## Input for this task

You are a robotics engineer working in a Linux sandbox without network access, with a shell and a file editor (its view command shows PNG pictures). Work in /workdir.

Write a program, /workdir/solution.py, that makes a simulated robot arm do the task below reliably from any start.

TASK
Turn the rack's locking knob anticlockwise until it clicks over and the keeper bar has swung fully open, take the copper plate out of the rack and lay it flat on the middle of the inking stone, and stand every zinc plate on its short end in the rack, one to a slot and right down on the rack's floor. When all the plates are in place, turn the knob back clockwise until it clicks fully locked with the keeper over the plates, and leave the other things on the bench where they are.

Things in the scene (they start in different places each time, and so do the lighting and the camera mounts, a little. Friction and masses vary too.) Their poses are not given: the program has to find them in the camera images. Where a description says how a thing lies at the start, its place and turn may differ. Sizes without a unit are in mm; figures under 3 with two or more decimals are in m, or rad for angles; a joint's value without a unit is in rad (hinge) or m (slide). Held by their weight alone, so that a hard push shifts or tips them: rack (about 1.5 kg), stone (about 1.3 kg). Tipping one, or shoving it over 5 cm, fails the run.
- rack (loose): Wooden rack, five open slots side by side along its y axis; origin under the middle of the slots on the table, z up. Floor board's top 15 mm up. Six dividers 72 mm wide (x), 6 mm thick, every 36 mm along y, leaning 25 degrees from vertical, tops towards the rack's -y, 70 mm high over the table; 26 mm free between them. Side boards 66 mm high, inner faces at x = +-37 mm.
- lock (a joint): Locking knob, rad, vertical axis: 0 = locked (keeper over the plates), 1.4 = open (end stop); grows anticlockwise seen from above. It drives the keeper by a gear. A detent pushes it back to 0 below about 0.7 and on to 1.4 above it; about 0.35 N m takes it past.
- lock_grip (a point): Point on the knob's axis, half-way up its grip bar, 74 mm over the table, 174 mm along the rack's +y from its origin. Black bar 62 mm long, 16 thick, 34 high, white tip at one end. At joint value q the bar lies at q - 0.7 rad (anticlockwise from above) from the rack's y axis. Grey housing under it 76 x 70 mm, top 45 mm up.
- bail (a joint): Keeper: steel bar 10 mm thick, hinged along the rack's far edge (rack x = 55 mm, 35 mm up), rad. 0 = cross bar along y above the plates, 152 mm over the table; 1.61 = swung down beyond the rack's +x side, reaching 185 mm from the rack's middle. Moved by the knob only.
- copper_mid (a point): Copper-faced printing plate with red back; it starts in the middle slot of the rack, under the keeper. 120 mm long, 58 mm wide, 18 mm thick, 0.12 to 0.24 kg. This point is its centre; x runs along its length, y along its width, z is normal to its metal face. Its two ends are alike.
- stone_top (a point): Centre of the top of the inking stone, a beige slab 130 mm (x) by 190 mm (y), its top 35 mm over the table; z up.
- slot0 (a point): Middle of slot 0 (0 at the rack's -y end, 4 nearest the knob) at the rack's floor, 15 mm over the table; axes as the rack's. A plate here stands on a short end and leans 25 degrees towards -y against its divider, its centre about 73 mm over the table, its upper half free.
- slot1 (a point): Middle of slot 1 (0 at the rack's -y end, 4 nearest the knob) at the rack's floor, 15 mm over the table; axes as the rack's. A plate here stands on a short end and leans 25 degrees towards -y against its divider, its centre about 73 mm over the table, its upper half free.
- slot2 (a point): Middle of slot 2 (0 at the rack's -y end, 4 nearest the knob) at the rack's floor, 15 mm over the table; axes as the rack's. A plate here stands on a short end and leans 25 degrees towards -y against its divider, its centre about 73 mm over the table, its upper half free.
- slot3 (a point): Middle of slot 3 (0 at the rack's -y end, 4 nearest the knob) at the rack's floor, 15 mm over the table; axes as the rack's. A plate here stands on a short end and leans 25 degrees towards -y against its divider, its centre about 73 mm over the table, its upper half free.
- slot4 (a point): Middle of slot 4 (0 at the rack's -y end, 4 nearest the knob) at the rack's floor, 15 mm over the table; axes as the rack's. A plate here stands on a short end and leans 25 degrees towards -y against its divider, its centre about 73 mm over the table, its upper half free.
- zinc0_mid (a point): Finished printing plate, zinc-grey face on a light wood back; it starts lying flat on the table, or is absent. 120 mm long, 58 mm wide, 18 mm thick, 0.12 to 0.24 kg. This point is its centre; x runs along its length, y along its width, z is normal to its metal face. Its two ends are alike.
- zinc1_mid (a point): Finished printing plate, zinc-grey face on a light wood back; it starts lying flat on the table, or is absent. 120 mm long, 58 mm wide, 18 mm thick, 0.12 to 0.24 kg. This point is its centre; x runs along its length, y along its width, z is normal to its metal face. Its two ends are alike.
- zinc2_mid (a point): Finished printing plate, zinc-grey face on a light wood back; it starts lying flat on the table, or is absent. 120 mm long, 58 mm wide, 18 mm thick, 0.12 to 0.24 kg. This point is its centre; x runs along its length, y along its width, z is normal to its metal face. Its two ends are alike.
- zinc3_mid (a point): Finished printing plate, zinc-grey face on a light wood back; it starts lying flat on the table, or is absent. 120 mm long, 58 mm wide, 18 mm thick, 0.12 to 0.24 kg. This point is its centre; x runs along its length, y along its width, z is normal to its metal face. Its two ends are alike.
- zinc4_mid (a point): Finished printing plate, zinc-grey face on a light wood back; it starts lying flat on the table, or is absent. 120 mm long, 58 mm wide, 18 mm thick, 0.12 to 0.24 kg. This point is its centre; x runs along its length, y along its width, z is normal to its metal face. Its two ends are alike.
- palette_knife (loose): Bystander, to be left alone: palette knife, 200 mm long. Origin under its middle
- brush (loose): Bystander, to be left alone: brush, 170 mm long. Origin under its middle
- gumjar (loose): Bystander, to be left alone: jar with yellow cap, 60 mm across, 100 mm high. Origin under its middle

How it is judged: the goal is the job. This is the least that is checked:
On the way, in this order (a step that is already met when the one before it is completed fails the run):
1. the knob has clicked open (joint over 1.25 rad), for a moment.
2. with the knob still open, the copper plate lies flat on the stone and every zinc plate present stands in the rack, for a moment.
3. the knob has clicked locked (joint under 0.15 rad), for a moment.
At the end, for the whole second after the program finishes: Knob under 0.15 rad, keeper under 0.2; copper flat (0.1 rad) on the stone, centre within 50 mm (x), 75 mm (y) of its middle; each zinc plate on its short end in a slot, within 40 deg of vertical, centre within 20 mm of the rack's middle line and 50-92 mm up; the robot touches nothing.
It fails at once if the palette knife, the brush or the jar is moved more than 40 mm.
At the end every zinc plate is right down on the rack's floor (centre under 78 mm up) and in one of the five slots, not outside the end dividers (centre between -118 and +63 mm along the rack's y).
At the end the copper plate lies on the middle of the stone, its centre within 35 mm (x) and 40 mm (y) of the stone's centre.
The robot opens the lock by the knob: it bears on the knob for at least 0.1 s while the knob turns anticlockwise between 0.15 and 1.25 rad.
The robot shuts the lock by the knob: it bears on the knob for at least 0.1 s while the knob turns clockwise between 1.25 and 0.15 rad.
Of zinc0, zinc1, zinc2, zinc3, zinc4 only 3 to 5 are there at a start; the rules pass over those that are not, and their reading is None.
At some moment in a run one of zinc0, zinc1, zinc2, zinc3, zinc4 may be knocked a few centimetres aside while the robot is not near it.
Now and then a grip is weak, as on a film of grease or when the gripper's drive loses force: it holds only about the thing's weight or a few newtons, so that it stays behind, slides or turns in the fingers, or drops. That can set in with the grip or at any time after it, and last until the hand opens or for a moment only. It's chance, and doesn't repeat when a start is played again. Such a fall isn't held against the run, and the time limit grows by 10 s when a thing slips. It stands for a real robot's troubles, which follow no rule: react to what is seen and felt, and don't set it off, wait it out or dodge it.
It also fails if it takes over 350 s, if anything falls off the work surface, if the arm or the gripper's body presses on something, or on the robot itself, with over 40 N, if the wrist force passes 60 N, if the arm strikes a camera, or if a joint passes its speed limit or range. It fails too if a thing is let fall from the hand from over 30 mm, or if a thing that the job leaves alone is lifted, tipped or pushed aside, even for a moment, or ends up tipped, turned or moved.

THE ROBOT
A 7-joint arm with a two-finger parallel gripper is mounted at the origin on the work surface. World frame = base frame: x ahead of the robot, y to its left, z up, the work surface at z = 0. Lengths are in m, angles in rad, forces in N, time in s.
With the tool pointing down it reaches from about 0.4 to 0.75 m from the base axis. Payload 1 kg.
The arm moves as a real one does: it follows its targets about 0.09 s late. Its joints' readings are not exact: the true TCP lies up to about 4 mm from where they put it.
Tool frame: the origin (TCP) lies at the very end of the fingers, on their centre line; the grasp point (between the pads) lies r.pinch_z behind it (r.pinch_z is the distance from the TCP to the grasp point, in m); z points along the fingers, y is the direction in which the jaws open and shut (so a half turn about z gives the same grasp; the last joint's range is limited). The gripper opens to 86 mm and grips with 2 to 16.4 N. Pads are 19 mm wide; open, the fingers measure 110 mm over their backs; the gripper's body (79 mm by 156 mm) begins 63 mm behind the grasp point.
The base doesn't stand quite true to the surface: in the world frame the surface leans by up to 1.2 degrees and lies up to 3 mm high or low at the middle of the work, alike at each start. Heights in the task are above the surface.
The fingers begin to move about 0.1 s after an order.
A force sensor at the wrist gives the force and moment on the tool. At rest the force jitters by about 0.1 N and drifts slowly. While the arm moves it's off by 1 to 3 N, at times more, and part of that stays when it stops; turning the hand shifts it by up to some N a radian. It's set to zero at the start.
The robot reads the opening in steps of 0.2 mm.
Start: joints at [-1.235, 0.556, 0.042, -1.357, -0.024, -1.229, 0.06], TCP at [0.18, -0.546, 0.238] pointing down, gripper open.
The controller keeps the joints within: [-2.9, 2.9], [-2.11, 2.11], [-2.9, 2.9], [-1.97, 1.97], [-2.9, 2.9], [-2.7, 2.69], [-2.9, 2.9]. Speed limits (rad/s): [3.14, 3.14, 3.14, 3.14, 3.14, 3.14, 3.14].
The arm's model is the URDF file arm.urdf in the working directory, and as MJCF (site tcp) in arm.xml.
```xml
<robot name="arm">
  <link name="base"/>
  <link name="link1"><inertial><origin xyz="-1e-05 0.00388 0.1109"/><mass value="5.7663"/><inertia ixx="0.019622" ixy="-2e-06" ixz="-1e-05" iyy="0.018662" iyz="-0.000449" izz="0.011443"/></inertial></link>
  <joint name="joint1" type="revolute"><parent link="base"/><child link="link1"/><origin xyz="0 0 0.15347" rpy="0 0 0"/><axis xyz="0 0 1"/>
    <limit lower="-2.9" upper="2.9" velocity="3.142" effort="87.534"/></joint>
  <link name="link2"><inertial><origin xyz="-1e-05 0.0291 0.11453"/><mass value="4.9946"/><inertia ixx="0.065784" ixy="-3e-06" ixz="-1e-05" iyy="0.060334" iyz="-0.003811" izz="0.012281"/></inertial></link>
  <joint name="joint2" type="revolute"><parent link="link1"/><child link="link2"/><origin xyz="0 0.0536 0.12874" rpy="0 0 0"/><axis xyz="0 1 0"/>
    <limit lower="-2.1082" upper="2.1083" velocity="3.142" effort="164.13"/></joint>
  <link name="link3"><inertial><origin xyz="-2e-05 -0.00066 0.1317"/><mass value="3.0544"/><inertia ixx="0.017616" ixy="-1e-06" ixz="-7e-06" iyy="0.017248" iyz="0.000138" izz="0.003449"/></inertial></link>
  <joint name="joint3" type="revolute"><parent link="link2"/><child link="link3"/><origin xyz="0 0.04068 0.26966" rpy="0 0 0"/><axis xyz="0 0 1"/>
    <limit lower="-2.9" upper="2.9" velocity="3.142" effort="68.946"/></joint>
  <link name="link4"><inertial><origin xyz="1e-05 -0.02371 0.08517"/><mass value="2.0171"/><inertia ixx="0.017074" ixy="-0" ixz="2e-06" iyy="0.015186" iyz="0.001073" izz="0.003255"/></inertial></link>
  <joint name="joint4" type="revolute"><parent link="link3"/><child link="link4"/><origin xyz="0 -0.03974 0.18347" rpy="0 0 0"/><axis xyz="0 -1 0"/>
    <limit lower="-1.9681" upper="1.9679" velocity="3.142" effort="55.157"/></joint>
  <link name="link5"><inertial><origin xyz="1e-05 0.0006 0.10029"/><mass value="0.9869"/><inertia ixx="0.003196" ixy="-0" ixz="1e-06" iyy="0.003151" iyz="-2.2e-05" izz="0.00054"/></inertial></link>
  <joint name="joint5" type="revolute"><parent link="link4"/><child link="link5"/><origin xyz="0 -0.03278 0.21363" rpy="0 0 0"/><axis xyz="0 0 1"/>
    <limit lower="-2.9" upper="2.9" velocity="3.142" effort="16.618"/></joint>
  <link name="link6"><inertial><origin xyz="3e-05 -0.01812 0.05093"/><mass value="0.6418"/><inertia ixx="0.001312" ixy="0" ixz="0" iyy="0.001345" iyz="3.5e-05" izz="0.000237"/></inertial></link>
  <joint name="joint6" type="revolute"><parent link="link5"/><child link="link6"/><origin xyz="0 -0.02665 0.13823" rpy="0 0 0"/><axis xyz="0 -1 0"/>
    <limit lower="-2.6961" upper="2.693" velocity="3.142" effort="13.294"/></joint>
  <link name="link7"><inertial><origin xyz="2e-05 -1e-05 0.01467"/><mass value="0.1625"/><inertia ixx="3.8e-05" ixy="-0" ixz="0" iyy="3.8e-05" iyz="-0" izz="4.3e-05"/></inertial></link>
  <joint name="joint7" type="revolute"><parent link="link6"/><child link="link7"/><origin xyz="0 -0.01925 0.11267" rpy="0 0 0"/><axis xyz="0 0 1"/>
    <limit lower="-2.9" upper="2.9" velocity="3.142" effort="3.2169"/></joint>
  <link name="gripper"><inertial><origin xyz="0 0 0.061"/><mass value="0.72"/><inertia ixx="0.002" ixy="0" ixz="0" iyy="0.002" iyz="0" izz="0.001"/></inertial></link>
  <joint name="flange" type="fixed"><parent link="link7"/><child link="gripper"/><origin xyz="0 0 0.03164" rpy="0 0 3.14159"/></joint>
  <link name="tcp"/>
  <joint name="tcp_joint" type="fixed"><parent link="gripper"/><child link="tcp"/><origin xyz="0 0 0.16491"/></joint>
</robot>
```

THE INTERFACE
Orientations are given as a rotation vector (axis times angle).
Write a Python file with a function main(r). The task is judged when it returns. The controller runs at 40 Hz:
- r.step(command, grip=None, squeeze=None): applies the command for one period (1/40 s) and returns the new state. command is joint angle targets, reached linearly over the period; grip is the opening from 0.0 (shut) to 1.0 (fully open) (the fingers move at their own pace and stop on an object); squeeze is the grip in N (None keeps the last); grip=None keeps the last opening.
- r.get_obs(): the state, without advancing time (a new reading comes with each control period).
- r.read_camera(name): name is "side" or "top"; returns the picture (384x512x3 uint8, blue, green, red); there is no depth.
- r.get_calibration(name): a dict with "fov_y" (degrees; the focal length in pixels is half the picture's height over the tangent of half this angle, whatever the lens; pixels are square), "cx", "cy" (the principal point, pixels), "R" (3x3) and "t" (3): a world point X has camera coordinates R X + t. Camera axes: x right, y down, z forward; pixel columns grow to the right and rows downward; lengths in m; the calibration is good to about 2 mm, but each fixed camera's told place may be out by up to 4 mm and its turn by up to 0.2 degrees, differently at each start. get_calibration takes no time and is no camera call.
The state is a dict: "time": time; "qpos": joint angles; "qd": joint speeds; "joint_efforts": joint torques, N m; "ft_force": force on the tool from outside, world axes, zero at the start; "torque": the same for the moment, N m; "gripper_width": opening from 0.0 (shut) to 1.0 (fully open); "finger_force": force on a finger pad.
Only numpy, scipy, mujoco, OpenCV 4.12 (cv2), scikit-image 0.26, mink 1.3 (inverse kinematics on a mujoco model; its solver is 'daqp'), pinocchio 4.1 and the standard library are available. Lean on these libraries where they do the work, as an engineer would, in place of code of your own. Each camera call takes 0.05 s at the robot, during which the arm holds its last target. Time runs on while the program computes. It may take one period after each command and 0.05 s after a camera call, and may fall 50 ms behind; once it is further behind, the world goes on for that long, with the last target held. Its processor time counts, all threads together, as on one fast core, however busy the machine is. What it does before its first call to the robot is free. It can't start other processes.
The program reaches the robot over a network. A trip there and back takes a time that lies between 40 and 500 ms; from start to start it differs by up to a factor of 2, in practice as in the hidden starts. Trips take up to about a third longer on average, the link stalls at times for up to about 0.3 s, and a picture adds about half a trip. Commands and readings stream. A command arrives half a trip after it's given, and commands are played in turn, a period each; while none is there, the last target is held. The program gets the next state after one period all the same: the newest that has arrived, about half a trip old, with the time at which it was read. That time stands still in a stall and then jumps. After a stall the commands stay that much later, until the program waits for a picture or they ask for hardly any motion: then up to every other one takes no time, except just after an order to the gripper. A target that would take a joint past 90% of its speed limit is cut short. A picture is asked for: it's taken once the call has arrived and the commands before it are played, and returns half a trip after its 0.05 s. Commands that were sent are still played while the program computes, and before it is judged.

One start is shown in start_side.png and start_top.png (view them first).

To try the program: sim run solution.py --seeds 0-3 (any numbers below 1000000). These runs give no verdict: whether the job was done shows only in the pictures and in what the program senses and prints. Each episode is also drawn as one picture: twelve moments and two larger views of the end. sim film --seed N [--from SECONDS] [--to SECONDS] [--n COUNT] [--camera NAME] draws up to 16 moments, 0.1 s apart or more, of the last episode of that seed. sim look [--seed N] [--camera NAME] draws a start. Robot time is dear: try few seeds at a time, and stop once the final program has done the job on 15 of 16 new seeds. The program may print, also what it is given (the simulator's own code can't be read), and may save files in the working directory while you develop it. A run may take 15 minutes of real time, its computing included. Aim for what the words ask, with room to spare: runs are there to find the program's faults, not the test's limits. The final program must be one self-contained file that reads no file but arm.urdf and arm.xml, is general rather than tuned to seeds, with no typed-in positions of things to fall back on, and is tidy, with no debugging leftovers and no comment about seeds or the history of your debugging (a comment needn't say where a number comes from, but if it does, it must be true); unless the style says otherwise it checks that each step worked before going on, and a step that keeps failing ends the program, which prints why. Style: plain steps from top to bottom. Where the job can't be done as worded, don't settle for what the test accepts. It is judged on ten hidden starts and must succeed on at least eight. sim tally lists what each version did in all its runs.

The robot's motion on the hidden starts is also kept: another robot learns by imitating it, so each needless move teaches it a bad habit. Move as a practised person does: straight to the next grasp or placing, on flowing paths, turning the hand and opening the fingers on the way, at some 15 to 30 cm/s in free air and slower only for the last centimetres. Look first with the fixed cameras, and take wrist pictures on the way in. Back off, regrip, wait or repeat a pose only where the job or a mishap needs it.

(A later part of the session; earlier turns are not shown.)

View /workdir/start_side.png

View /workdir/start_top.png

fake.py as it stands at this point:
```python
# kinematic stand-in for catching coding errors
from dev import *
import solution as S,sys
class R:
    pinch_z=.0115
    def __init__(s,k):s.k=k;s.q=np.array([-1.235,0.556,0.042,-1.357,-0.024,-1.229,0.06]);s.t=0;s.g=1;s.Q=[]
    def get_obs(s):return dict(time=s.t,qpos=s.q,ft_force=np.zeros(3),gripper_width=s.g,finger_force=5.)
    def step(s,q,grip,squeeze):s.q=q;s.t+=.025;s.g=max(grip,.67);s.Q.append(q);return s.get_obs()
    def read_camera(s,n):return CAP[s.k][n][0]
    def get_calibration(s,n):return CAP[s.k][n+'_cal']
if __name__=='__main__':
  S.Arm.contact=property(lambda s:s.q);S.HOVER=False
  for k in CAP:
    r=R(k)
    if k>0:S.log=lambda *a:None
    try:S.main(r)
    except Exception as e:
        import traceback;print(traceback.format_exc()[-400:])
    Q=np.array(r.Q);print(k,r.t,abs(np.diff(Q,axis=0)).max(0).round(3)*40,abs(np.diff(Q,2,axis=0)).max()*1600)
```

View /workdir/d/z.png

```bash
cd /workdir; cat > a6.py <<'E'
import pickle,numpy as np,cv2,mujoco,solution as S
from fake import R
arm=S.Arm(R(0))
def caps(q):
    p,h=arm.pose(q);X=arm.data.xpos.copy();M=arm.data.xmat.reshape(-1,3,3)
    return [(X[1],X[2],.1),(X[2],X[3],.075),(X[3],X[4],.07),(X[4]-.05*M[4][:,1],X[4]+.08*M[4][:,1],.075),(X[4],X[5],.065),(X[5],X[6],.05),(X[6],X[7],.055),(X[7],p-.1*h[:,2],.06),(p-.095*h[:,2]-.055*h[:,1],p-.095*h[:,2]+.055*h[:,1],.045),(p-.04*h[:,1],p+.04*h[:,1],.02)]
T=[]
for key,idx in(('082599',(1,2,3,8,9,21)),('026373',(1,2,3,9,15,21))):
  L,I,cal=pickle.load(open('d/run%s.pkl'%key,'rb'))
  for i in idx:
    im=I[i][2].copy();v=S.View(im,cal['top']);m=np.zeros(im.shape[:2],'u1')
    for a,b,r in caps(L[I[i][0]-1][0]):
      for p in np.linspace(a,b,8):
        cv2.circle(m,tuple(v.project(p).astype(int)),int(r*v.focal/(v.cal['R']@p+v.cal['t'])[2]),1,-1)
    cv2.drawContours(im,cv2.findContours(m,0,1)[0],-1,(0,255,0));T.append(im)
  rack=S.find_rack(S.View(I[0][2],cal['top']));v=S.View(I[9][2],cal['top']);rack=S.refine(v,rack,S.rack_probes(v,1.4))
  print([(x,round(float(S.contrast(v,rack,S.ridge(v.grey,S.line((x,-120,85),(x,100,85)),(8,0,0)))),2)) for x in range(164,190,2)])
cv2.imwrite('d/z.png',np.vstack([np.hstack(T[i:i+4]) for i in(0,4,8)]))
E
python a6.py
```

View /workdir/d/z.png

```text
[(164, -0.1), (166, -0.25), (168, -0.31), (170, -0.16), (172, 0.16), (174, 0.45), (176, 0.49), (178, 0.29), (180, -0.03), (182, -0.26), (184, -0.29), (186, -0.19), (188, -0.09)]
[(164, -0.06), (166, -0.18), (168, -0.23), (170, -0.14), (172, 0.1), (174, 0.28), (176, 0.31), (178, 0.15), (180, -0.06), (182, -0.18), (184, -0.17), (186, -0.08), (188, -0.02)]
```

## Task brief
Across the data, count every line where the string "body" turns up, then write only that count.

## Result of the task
2